Remembrance Day for the Victims of Communist Repression in the Bykivnya Forest


At 12.00 on Sunday 20 May a memorial gathering will take place to honour the Victims of Communist Repression buried in the “Bykivnya Graves” near Kyiv

At 12.00 a Requiem Service [panykhida] will be held by Church leaders near the common graves, followed from 13.00 to 14.00 by a gathering to honour the memory of all those victims whose remains lie buried in this forest.

Transport: from the metro station “Lisova” – 4 buses will be available for those wishing to attend the memorial events. Return will be between 14.00 and 16.00


The Bykivnya Forest holds the last earthly remains of victims of the communist regime. It is believed that 150 thousand people were buried there.

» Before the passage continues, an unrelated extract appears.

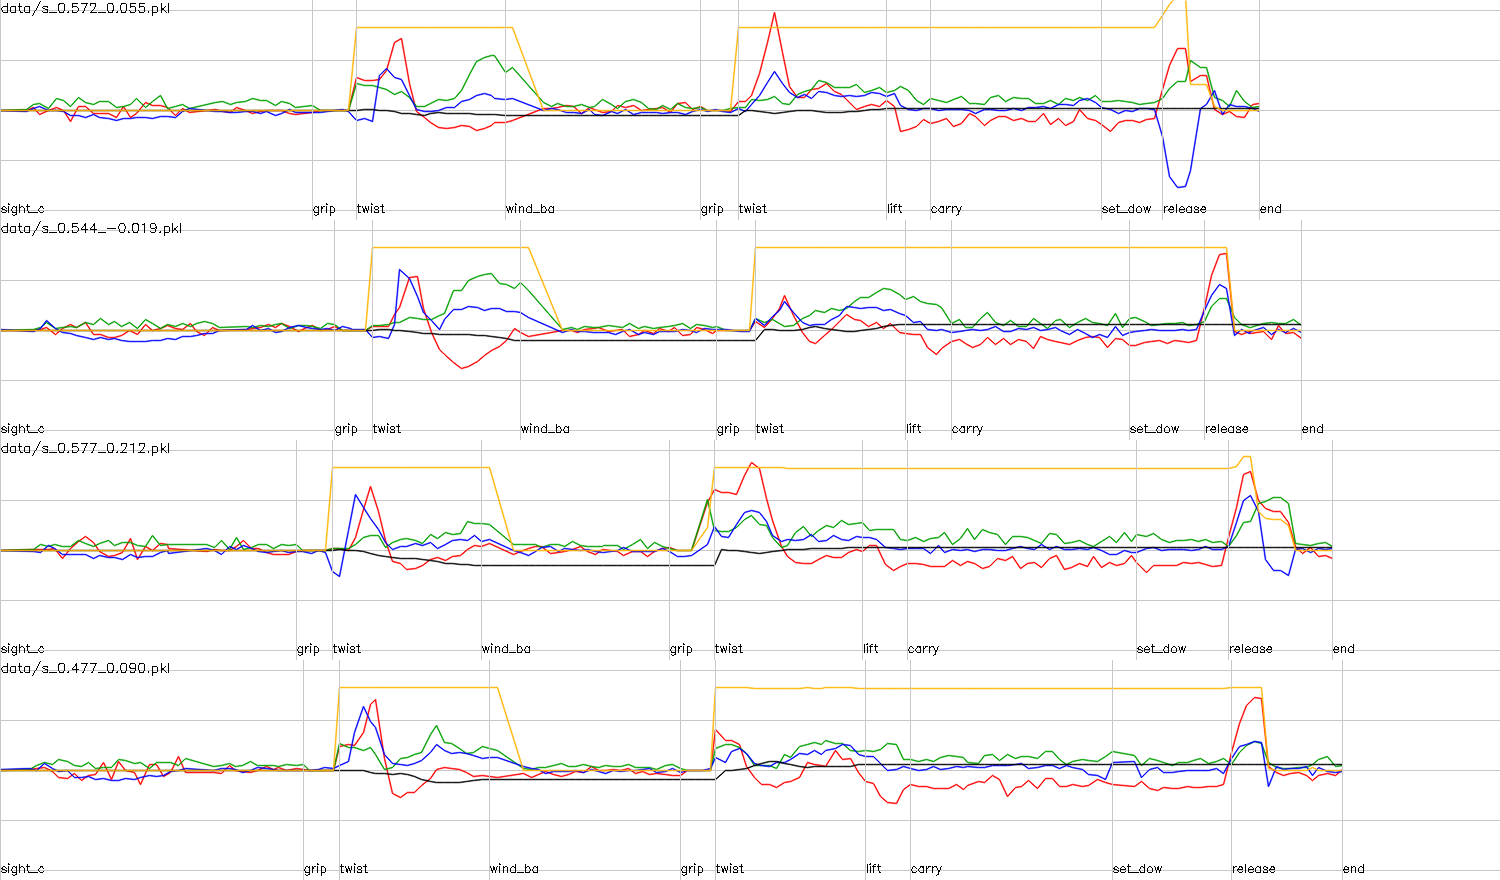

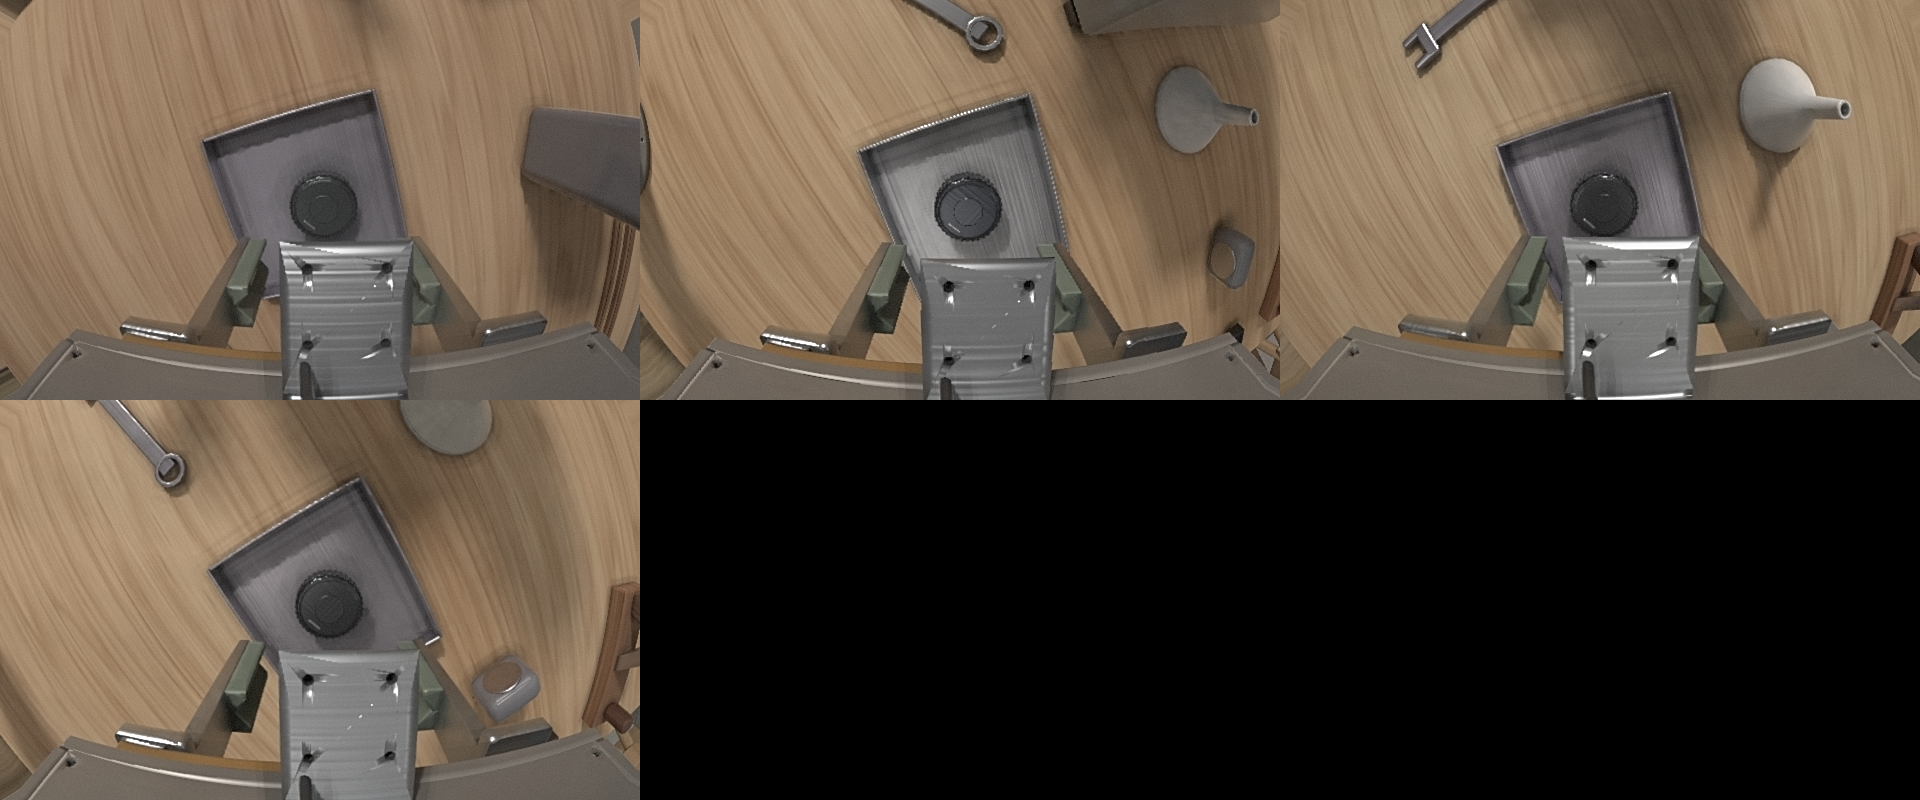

The burials date from 1937 to 1941 however there are also victims killed by the Bolsheviks from the end of the 1920s.  The number of victims is so great that two or three victims lie buried on each square metre of the territory. Up to half of those buried were executed in the modern “Kinopalats” [“Cinema Palace”, which is the former Zhovtnevy [October] Palats, the premises of the NKVD].

Those attending the annual gathering of remembrance include people whose relatives lie buried in this place, as well as others whose relatives are buried in Siberia or Mordova.  There are also many who to this day do not know where those graves lie.

The Chair of the Kyiv Vasyl Stus “Memorial” Society Roman Krutsyk believes that the “Bykivnya Graves are important not only for the relatives of the Victims, but for the nation as a whole – for “the dead, the living and those not yet born”.

“It is the duty of each Ukrainian to remember the terrible crimes committed by the occupation regime against the Ukrainian people”.

The memorial gathering is initiated by the Kyiv Vasyl Stus “Memorial” Society.  Youth patriotic organizations are taking part in organizing the memorial events, as well as representatives of the central and local authorities. Over several years Viktor Yushchenko has attended the ceremonies. In 2002 Pope John Paul II visited the “Bykivnya Graves.